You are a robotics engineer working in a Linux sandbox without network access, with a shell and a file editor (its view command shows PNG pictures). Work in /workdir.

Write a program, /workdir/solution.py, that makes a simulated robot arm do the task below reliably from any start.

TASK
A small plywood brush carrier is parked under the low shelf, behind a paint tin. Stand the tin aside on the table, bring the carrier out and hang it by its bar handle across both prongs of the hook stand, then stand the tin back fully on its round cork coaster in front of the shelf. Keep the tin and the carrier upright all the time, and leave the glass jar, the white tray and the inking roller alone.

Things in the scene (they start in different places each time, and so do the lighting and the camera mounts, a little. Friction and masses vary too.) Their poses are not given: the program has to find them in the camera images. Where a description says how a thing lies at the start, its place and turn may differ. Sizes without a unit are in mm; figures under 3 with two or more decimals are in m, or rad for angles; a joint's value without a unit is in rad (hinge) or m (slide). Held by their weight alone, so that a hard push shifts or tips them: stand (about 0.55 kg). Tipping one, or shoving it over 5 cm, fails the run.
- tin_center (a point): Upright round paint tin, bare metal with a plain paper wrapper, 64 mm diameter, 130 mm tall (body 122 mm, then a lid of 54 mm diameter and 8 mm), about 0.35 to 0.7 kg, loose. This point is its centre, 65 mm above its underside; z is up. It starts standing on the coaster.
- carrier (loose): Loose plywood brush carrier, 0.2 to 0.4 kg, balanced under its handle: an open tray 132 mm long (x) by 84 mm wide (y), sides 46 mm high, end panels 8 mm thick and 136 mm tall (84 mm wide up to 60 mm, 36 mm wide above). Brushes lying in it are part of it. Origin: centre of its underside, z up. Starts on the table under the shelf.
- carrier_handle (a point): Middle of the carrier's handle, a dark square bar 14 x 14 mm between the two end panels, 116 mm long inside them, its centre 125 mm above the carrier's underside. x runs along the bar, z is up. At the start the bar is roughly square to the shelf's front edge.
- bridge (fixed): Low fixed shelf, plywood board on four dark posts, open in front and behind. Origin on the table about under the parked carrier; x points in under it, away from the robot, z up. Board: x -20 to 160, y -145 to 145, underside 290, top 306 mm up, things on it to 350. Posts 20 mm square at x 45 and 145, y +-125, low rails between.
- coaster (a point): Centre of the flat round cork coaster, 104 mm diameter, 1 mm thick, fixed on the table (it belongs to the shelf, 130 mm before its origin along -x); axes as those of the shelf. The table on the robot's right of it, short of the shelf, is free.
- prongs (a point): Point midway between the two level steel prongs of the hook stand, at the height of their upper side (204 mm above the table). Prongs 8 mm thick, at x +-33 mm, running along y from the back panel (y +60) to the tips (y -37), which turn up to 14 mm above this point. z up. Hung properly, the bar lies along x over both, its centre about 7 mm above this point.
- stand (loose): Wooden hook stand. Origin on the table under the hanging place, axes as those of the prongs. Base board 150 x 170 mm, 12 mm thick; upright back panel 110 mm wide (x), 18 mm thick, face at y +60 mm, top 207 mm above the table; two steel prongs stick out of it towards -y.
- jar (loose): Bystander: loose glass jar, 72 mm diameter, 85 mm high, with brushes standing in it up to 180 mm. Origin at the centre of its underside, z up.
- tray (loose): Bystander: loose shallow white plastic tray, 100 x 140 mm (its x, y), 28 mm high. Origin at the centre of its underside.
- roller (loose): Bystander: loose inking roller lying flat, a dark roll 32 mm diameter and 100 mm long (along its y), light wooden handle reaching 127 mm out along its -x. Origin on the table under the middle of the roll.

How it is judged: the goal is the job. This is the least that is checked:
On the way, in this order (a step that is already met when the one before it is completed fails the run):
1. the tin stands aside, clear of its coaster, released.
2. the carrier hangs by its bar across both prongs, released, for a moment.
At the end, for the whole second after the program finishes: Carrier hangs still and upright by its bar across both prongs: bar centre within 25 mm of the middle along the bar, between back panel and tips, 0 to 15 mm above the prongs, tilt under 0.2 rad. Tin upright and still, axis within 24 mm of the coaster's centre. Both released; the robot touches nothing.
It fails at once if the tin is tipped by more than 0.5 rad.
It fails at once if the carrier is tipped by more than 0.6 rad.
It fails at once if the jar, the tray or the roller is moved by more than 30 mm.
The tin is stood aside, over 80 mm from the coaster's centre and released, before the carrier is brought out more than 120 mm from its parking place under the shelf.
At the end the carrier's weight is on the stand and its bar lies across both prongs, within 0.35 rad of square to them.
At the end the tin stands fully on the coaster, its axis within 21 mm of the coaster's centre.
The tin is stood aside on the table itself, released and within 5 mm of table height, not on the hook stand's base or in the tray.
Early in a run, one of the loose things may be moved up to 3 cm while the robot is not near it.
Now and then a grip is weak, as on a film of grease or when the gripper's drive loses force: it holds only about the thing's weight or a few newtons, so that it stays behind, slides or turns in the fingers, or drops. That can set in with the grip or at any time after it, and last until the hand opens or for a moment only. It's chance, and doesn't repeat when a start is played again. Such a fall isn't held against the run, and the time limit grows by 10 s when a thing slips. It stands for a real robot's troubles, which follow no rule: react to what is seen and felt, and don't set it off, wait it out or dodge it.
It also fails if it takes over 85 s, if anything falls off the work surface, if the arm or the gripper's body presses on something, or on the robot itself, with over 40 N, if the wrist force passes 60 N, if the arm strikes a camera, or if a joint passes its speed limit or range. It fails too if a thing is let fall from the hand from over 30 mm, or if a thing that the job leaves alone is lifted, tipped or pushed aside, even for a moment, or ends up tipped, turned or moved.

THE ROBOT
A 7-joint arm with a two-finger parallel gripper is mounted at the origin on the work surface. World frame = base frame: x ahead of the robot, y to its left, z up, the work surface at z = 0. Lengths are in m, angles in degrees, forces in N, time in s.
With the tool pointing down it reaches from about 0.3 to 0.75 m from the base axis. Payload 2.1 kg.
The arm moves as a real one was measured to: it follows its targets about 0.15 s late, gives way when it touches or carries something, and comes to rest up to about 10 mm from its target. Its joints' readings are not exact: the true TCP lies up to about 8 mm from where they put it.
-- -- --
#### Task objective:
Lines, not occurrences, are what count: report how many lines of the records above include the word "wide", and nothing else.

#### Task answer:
2